Genetic disruption of USP9X sensitizes colorectal cancer cells to 5-fluorouracil

Abstract

The X-linked deubiquitinase USP9X affects the stability and activity of numerous regulatory proteins that influence cell survival. Recent studies suggest that decreased USP9X expression can confer a selective advantage onto developing cancer cells and thereby promotes disease progression. To examine the effect of USP9X on the cellular responses to anticancer therapies, we derived cancer cell lines in which the USP9X locus was disrupted by homologous recombination. The resulting USP9X-deficient cancer cells exhibited increased activation of apoptotic pathways and markedly decreased clonogenic survival in response to 5-fluorouracil, a chemotherapeutic drug that is widely used for treatment of gastrointestinal malignancies. These unexpected results suggest that cancers with low USP9X expression might be specifically sensitized to some conventional therapeutic agents.
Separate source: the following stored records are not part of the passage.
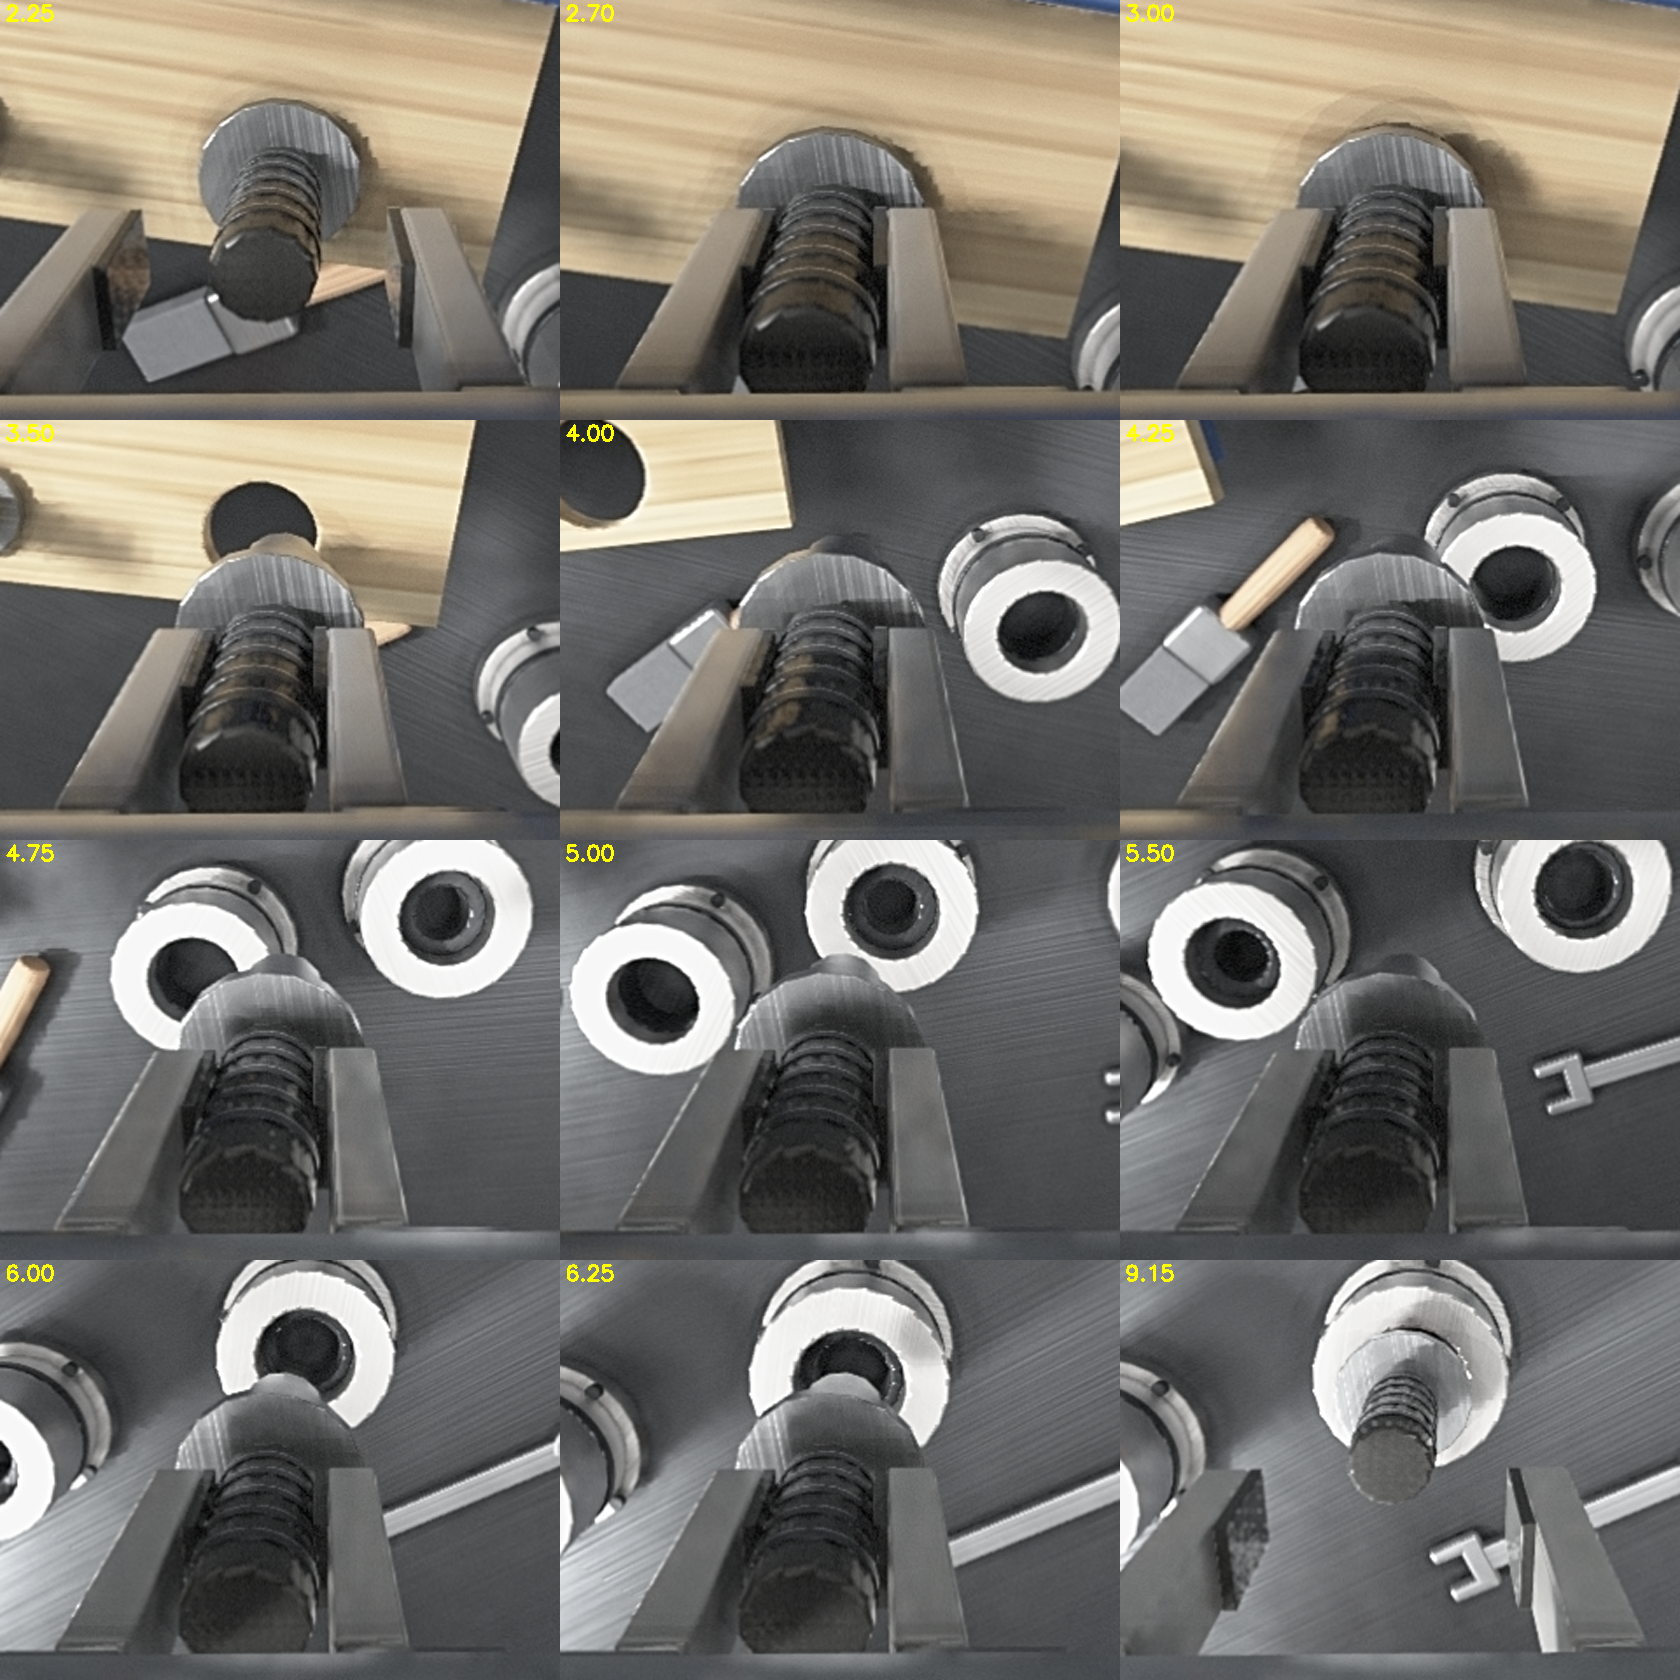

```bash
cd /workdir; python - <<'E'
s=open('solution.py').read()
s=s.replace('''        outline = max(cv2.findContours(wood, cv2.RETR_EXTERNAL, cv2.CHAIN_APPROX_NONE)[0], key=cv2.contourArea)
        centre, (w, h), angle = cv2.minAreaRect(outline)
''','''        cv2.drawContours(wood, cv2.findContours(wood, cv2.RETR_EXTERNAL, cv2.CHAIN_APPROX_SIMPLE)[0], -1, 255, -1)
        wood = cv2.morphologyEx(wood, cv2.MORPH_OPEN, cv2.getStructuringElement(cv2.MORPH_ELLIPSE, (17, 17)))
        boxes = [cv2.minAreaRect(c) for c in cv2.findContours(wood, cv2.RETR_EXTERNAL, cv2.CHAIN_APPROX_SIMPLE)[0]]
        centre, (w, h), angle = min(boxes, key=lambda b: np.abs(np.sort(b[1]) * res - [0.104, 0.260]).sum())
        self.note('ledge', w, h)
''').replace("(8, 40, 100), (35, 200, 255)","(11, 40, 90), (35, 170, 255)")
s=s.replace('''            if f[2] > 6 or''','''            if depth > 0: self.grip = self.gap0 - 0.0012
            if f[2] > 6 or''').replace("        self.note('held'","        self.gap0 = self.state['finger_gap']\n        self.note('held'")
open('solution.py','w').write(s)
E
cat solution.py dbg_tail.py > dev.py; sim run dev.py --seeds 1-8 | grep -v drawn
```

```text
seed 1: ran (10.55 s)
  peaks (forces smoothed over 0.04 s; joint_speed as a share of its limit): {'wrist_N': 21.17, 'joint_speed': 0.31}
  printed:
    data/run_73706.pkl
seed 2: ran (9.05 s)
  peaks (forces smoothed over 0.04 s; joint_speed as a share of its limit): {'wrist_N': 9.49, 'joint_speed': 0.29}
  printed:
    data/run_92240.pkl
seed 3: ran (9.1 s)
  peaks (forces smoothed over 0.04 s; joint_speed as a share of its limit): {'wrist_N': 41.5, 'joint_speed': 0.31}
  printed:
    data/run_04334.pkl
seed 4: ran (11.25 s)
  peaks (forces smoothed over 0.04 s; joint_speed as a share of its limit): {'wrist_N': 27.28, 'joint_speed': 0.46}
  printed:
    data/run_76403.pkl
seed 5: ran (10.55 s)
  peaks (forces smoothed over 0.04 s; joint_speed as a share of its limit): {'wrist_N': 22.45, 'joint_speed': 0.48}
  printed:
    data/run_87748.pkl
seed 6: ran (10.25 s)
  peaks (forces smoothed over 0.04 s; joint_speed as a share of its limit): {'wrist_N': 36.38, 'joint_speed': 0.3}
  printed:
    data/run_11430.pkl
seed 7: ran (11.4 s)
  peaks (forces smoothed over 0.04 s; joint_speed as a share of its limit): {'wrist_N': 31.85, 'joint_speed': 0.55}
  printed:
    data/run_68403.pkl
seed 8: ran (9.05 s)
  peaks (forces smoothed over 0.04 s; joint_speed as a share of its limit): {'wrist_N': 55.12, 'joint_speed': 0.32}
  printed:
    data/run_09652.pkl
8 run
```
Figure 1. Targeted inactivation of human USP9X. (A) A targeting construct with two regions of homology flanking a selectable marker cassette (Neo^r) was designed to delete a 0.8 kb region containing exons 7 and 8 upon homologous integration. Primers that anneal outside the region of homology, within the region of deletion and within the selectable marker were used to identify recombinant clones. Following infection of target cells with the targeting rAAV and screening, multiple homologous recombinant clones were identified. (B) Shown are representative PCR products obtained with the indicated primer pairs. In this experiment, template DNAs were derived from one nontargeted clone (NT) and two homologous recombinants (1 and 2), all derived from HCT116 cells.

Figure 2. Levels and stability of MCL1 protein. (A) Cells of the indicated genotypes were treated for 2h with 10 μM MG132 (+MG132) or with DMSO (-MG132), and then harvested for protein analysis. Immunoblots were probed with the indicated antibodies. *Indicates a cross-reacting protein. (B) Wild type HCT116 cells and USP9X-deficient derivatives were incubated with the protein synthesis inhibitor cycloheximde (CHX; 20 μg/ml) for the times shown, and then harvested for protein analysis. The levels of α-tubulin were assessed as a loading control.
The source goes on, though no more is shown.